NADA has just released its official used car guide for June, where it lists the trade-in rates for a 1 year old Chevrolet Volt, and a 1 year old LEAF.

Results show that a 2011 Chevrolet Volt is worth $29,325, or 90 percent of its $32,780 sticker price, and a Nissan LEAF is valued at $23,975, or 95 percent of  its MSRP ($25,280).  As a point of reference, the 2011 Toyota Prius was at 88%.  Now, if the math on the Volt and LEAF seem a little off to you, as it did to us, it does takes into account the $7,500 federal tax credit as a reduction to the original selling price.

Maynard Brown, an NADA Guide analyst, had this to say about the credit entering into the equation, "It behaves more like traditional cash incentive versus a finance incentive that  you don't see."

Put another way, NADA sees the $7,500 off electric vehicless no differently than it sees the $5,750 GM is currently offering off a new Avalanche (MSRP $36,800).


Looking at how NADA has reached their conclusions on the residual values however, we are off the opinion that NADA just pulled those numbers out of a hat to avoid allowing their system to claim the cars retained 100% or more of their value.

A quick survey of the used car market, shows the cheapest (non damaged) 2011 Chevrolet Volt to be about $32,000, and the cheapest LEAF to be $25,000, both well over their base NADA retention price, with the average listed resale price being $5,000-$6,000 (respectively) higher.   We can give some slack to NADA that a listed price is clearly not the selling price, but in this case, the gap is far to wide to bridge.

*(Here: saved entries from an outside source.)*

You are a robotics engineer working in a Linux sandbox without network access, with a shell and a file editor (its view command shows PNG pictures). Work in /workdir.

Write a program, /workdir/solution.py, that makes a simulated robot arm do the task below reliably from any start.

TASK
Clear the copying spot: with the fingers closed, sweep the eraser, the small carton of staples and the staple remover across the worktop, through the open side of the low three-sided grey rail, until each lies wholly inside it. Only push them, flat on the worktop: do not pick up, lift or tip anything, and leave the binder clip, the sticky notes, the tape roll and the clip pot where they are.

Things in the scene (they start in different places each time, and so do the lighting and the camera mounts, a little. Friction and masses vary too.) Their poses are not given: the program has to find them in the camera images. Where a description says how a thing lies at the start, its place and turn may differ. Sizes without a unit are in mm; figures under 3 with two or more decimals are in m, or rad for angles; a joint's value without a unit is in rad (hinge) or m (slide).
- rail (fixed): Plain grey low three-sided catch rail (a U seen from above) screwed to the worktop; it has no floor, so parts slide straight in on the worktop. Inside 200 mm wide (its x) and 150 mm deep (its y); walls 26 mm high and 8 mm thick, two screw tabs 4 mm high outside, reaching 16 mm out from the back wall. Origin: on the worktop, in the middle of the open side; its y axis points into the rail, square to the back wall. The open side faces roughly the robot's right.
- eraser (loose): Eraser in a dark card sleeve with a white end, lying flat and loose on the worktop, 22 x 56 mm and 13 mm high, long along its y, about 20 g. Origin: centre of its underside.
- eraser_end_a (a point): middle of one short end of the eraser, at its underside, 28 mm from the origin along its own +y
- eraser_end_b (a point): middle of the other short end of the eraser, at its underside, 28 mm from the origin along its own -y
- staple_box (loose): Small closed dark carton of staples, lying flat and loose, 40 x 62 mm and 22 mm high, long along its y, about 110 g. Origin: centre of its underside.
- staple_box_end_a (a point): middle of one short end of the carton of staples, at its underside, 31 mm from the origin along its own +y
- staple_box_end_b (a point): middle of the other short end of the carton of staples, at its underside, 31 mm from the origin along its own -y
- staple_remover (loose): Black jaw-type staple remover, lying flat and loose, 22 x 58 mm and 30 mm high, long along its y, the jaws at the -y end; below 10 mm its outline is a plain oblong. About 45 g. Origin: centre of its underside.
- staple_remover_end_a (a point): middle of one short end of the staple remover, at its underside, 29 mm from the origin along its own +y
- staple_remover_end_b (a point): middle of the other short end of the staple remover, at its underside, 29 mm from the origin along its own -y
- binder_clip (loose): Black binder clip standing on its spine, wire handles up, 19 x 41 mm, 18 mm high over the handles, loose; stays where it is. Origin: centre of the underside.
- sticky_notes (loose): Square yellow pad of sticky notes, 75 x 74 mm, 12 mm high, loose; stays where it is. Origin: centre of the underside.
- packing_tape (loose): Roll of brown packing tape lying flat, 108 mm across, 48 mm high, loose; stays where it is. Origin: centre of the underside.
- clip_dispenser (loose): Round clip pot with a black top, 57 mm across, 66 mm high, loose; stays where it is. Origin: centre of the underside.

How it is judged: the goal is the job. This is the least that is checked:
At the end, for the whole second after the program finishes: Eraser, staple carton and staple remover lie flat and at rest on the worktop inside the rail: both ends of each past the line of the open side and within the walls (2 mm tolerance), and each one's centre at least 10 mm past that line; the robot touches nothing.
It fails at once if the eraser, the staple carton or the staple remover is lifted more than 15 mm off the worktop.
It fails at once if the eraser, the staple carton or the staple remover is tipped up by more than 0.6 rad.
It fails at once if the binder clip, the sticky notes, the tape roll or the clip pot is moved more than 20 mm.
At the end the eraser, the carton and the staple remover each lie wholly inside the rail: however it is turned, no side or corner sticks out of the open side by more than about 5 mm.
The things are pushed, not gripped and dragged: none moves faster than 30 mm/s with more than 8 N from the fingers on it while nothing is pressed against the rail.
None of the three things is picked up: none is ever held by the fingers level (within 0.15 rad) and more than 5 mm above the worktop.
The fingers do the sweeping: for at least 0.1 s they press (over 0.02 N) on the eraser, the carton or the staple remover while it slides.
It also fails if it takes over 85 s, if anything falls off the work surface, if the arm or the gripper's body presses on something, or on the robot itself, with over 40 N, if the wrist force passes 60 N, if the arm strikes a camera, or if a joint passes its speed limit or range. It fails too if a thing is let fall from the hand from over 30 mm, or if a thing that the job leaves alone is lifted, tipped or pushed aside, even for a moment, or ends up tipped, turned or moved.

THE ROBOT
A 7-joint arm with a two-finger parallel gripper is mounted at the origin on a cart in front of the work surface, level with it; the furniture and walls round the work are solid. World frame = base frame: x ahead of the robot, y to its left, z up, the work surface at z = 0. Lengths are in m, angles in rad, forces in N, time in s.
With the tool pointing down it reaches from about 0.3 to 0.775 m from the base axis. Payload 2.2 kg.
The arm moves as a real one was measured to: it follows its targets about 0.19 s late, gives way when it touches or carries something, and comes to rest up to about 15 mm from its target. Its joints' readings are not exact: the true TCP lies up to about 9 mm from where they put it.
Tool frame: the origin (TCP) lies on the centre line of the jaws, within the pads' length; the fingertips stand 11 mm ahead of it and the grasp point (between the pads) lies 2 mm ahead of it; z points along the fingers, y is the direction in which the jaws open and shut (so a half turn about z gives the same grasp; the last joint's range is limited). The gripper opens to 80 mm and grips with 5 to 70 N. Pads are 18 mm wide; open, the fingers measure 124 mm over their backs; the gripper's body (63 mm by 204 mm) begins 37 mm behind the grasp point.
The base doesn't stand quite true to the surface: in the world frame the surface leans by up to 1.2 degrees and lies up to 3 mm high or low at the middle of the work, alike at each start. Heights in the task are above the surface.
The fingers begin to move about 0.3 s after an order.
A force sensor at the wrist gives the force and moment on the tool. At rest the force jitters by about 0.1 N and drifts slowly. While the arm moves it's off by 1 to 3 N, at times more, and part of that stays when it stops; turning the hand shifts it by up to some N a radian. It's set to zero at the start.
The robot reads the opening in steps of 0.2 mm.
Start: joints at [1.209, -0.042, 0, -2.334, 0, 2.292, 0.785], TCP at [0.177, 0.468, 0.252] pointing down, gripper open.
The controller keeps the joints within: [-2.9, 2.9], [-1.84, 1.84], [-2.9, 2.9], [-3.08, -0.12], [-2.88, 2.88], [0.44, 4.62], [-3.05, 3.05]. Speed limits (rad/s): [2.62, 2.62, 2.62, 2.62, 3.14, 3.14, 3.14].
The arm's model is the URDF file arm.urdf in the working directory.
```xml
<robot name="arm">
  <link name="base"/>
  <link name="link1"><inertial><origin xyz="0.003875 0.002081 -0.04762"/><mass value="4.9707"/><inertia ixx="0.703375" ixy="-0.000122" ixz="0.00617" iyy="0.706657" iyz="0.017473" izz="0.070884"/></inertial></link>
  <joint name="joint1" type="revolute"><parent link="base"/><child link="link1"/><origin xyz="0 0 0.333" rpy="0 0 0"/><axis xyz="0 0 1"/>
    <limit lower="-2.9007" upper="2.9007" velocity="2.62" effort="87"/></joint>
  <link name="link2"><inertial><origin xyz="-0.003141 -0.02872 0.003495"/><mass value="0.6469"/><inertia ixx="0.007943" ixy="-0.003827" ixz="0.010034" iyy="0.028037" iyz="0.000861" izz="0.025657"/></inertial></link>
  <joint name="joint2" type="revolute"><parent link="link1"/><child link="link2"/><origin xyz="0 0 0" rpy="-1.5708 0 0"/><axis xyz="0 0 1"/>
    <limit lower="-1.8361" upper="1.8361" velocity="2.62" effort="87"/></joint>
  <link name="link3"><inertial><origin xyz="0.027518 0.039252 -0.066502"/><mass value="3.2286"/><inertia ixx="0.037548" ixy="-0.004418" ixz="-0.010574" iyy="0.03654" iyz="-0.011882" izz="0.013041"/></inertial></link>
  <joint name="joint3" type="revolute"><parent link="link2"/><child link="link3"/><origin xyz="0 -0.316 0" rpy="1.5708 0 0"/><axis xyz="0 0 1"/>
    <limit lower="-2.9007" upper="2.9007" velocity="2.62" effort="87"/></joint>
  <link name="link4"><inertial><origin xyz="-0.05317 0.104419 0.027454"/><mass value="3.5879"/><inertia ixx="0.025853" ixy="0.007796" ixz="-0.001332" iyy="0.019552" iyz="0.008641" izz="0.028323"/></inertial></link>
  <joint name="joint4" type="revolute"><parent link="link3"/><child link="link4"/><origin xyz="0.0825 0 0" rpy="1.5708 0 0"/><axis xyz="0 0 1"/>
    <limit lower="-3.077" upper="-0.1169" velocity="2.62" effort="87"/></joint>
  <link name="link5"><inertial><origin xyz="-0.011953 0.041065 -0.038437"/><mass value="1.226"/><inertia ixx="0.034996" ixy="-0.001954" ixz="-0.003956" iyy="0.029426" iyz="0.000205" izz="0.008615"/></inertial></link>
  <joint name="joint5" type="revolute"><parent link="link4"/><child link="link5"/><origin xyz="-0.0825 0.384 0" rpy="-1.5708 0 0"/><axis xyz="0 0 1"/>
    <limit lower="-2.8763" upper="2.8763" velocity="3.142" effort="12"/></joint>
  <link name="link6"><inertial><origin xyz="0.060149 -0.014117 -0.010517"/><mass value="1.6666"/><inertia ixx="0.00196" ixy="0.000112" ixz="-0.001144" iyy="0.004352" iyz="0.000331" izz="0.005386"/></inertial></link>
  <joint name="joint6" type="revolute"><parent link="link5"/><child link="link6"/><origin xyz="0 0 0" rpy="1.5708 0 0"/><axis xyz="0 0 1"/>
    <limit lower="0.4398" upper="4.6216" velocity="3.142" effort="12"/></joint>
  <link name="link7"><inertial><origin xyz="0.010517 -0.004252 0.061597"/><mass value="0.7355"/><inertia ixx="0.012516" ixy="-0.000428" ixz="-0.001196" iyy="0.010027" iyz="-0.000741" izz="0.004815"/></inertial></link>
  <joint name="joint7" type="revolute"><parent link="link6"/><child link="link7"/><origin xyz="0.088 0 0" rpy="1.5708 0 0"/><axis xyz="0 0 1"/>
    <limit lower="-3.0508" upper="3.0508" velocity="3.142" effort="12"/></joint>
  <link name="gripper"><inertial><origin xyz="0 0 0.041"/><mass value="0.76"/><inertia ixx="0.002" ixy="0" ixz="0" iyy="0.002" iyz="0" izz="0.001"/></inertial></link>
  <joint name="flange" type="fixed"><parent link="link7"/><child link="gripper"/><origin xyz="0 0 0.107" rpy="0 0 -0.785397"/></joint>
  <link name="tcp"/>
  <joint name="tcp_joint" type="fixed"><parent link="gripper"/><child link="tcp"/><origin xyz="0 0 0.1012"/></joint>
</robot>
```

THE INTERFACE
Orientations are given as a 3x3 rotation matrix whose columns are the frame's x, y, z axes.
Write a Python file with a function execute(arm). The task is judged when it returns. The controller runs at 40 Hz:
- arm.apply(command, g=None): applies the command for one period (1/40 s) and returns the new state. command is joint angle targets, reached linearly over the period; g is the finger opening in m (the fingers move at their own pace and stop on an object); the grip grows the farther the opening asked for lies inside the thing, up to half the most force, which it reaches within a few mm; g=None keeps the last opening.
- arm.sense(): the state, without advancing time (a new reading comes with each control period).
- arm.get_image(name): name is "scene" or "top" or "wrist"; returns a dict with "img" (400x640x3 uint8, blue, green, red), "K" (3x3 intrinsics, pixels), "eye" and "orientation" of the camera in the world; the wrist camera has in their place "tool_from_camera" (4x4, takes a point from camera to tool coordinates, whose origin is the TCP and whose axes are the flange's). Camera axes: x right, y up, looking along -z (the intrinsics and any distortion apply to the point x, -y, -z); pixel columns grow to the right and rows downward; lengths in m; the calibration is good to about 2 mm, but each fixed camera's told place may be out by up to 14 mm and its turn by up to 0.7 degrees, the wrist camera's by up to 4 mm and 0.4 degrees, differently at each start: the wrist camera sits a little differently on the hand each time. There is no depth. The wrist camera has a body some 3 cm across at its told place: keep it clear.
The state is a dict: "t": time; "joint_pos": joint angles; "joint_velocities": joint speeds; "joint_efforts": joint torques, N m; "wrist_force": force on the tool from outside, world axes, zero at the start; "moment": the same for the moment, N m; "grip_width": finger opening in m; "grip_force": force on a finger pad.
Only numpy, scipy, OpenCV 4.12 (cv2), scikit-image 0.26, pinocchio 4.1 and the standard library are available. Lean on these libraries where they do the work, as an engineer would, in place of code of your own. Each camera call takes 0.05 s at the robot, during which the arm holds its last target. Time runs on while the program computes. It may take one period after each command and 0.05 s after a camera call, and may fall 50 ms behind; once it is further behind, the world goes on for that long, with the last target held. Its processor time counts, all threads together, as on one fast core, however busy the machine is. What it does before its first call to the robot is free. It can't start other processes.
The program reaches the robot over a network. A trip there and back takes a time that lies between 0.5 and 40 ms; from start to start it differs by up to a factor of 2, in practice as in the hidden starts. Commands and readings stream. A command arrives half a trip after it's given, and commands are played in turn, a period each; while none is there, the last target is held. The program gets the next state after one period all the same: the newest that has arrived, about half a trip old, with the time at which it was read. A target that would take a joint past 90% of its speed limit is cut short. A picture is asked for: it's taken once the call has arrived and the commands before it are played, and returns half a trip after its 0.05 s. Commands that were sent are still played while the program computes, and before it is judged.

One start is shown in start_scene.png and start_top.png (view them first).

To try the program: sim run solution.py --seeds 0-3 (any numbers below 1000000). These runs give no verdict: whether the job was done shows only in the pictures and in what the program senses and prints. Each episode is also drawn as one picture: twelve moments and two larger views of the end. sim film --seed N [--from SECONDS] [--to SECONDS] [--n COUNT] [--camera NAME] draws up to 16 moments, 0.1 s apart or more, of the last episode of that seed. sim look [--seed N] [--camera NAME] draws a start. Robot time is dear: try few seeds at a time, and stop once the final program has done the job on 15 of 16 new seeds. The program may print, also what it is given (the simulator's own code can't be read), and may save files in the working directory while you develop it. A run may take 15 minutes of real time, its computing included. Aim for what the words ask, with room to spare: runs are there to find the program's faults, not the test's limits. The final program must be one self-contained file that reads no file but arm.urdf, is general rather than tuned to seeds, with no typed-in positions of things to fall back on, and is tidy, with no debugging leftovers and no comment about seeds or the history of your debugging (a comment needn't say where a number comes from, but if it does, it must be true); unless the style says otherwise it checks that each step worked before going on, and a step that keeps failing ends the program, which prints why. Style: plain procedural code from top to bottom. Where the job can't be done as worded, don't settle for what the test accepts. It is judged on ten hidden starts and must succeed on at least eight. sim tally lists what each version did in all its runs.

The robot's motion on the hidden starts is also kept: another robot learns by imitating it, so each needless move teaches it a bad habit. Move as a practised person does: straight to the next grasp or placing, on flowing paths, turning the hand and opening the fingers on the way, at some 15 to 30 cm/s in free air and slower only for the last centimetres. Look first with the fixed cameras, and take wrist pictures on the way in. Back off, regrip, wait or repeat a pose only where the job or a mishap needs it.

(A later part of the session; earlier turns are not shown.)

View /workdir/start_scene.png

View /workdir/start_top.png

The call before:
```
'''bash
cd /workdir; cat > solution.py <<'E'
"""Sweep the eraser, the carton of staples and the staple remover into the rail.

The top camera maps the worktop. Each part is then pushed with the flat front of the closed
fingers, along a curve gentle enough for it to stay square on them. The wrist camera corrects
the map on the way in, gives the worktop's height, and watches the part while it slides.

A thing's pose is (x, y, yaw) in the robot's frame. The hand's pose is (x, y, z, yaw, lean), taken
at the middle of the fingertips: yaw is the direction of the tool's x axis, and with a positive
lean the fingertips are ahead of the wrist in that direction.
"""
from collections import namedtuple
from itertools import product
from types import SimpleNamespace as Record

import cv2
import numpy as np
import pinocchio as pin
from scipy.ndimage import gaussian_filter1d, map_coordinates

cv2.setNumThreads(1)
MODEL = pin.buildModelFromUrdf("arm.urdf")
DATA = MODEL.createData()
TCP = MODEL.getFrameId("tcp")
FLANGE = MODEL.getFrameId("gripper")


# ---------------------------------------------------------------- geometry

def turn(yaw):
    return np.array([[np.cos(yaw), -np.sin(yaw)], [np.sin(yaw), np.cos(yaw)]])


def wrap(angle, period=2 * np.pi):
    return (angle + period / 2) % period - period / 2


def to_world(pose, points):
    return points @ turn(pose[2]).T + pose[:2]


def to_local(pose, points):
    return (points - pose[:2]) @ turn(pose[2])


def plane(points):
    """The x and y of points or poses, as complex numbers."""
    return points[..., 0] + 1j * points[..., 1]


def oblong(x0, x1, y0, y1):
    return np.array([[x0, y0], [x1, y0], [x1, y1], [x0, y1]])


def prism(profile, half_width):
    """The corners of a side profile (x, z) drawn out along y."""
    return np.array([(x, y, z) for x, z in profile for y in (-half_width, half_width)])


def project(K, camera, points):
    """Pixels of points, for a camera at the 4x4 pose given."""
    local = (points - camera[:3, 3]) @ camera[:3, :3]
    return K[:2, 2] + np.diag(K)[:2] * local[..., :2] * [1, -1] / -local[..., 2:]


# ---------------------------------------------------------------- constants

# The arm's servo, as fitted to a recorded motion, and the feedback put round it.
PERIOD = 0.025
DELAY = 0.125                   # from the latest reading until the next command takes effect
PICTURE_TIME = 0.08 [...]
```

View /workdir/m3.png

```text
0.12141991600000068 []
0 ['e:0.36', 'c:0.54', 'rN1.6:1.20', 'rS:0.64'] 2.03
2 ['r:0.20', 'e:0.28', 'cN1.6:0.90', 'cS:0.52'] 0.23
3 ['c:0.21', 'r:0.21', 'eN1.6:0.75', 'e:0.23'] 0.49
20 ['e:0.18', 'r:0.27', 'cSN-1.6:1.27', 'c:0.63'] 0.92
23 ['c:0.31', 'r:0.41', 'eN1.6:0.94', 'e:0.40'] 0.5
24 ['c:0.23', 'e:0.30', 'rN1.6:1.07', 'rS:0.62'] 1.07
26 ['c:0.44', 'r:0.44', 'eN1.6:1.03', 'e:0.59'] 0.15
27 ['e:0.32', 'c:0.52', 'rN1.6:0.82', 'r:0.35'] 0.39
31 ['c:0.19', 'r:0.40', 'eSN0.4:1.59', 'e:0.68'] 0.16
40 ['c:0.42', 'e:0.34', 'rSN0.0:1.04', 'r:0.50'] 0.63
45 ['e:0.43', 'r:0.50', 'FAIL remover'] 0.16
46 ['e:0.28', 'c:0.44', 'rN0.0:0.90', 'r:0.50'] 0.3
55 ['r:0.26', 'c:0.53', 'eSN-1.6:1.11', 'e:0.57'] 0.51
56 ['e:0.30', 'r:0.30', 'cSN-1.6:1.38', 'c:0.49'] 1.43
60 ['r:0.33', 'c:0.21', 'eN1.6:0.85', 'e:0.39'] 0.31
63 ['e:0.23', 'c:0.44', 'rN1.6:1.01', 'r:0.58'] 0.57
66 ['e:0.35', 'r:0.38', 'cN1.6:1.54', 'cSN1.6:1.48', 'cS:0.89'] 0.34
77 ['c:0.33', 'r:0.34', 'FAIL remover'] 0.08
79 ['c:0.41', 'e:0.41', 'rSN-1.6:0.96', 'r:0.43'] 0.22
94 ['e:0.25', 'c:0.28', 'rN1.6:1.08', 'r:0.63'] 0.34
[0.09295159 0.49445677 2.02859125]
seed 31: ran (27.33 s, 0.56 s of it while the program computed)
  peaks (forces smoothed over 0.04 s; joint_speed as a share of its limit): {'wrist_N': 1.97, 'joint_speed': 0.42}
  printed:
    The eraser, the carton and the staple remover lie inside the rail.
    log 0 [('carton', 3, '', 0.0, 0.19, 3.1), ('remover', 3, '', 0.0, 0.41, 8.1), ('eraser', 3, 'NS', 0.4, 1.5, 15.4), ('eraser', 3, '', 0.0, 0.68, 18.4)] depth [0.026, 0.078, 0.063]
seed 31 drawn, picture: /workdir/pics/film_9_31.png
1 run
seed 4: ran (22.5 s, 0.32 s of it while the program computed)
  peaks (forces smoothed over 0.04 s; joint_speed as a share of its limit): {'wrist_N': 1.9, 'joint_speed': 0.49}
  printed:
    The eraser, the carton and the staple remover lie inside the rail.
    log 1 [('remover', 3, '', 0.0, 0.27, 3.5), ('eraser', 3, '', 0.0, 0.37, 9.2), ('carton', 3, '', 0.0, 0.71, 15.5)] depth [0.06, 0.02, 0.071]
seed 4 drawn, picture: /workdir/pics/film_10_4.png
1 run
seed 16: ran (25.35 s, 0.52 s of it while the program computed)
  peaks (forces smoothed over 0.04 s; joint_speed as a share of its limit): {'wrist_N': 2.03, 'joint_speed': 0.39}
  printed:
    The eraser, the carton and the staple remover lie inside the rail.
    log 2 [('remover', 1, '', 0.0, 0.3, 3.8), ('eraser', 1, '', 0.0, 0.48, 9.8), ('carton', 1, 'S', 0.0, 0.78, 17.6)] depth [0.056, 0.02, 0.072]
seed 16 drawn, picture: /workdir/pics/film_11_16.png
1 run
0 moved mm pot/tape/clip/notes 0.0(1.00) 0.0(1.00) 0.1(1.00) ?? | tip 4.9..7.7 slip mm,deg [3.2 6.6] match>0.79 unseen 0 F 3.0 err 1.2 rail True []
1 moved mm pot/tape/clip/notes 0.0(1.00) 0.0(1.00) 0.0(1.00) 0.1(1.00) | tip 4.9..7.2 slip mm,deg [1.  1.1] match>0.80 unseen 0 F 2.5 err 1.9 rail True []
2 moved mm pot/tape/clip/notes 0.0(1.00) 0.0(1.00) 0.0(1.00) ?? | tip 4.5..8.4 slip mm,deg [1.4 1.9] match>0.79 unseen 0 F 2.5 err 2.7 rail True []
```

The analyst does expect these retention rates to drop fairly quickly into the future, "I definitely believe as supply comes in and we get more transactions, the Volt  is going to drop sooner, mainly because it starts at a higher price point."

Fuzzy math or not, one thing is for sure, if you qualify for the $7,500 federal credit, buying new is still the way to go! (sub)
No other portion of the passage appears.